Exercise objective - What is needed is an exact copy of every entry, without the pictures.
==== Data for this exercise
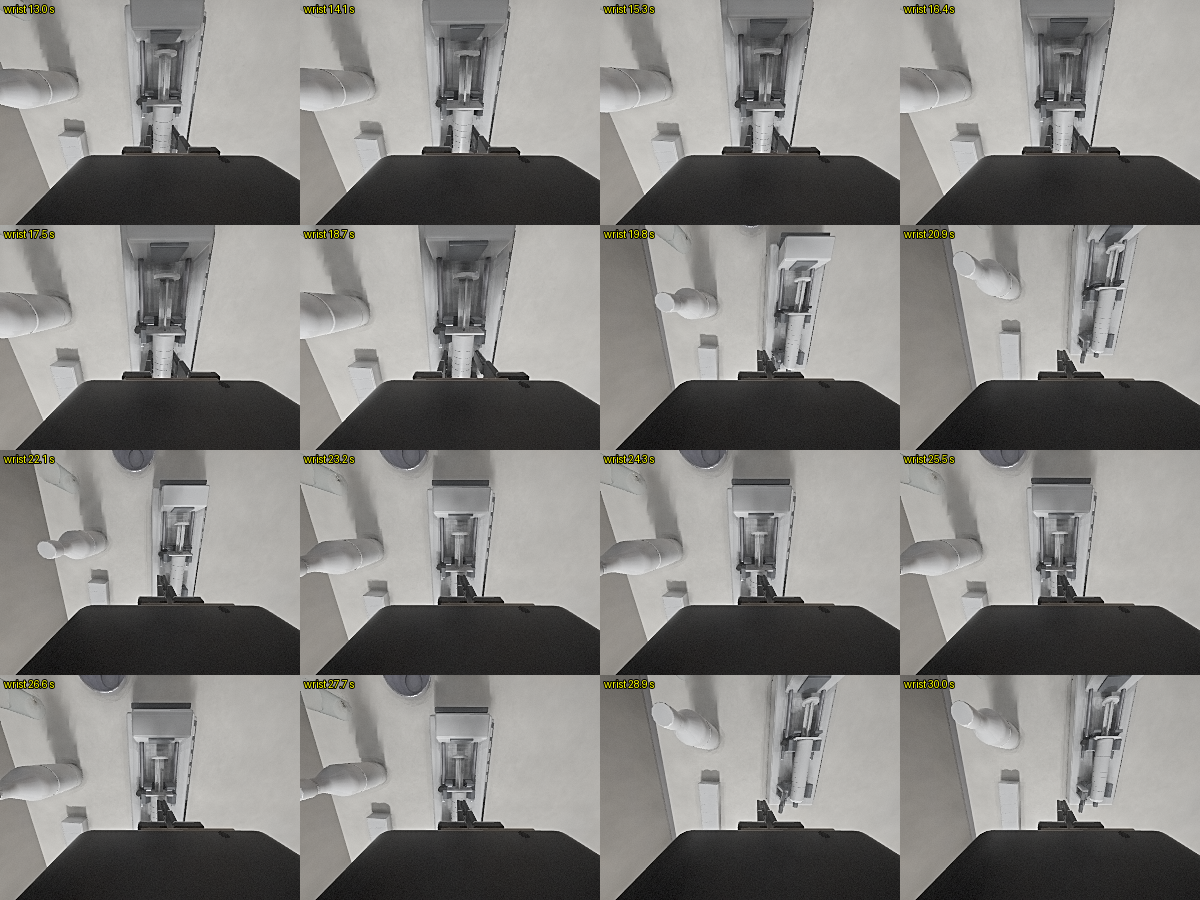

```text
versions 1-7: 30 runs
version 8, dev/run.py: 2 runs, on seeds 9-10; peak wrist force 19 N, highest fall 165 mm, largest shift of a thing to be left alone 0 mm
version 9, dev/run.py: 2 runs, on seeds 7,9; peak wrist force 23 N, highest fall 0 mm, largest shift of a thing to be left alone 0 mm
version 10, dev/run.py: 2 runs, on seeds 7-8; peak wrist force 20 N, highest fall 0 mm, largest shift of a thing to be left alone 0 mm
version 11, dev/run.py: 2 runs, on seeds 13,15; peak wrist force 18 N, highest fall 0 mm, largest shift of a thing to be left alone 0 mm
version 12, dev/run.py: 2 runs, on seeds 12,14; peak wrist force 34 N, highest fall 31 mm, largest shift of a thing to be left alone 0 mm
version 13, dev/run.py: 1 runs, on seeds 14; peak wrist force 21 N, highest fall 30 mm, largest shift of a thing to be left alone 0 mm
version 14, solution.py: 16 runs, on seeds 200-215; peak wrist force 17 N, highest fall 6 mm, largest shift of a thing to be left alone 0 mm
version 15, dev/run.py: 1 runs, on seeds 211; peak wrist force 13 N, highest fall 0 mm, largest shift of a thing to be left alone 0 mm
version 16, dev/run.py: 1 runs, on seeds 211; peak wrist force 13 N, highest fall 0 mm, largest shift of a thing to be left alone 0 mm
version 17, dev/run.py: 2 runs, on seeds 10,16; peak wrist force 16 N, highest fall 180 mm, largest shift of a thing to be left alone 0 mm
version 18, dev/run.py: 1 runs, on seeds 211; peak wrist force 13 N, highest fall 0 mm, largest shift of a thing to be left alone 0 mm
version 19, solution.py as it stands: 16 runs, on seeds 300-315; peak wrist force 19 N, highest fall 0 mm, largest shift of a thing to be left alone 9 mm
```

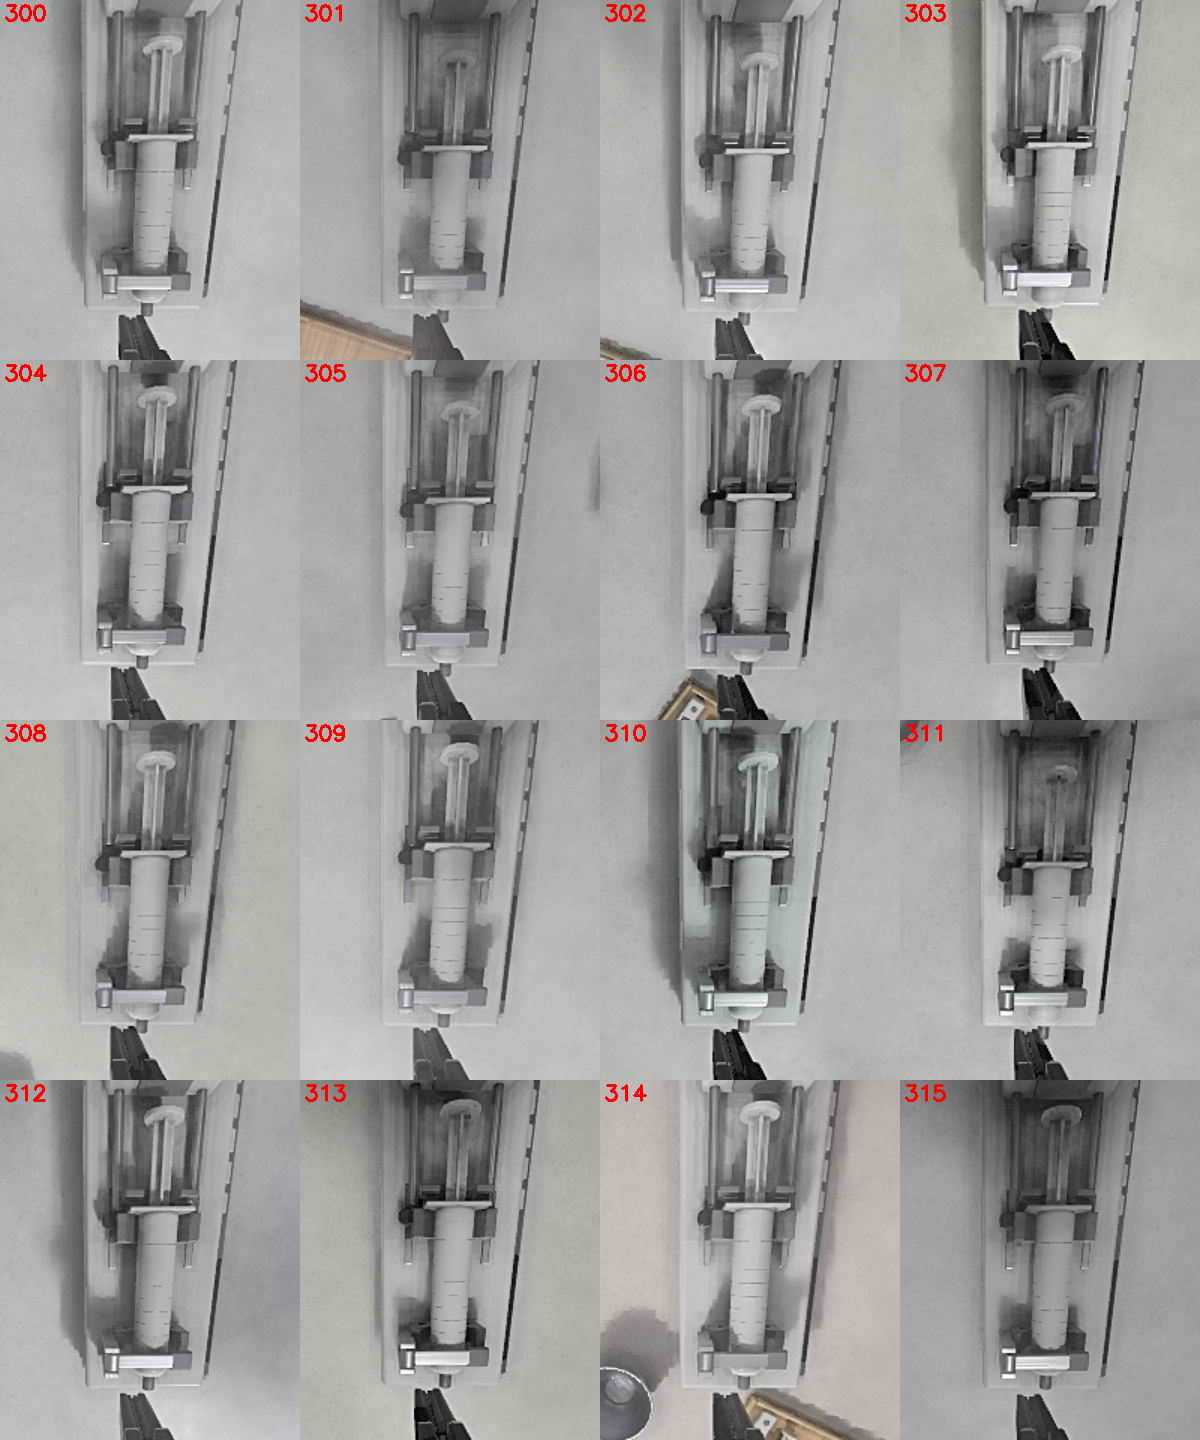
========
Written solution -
```text
versions 1-7: 30 runs
version 8, dev/run.py: 2 runs, on seeds 9-10; peak wrist force 19 N, highest fall 165 mm, largest shift of a thing to be left alone 0 mm
version 9, dev/run.py: 2 runs, on seeds 7,9; peak wrist force 23 N, highest fall 0 mm, largest shift of a thing to be left alone 0 mm
version 10, dev/run.py: 2 runs, on seeds 7-8; peak wrist force 20 N, highest fall 0 mm, largest shift of a thing to be left alone 0 mm
version 11, dev/run.py: 2 runs, on seeds 13,15; peak wrist force 18 N, highest fall 0 mm, largest shift of a thing to be left alone 0 mm
version 12, dev/run.py: 2 runs, on seeds 12,14; peak wrist force 34 N, highest fall 31 mm, largest shift of a thing to be left alone 0 mm
version 13, dev/run.py: 1 runs, on seeds 14; peak wrist force 21 N, highest fall 30 mm, largest shift of a thing to be left alone 0 mm
version 14, solution.py: 16 runs, on seeds 200-215; peak wrist force 17 N, highest fall 6 mm, largest shift of a thing to be left alone 0 mm
version 15, dev/run.py: 1 runs, on seeds 211; peak wrist force 13 N, highest fall 0 mm, largest shift of a thing to be left alone 0 mm
version 16, dev/run.py: 1 runs, on seeds 211; peak wrist force 13 N, highest fall 0 mm, largest shift of a thing to be left alone 0 mm
version 17, dev/run.py: 2 runs, on seeds 10,16; peak wrist force 16 N, highest fall 180 mm, largest shift of a thing to be left alone 0 mm
version 18, dev/run.py: 1 runs, on seeds 211; peak wrist force 13 N, highest fall 0 mm, largest shift of a thing to be left alone 0 mm
version 19, solution.py as it stands: 16 runs, on seeds 300-315; peak wrist force 19 N, highest fall 0 mm, largest shift of a thing to be left alone 9 mm
```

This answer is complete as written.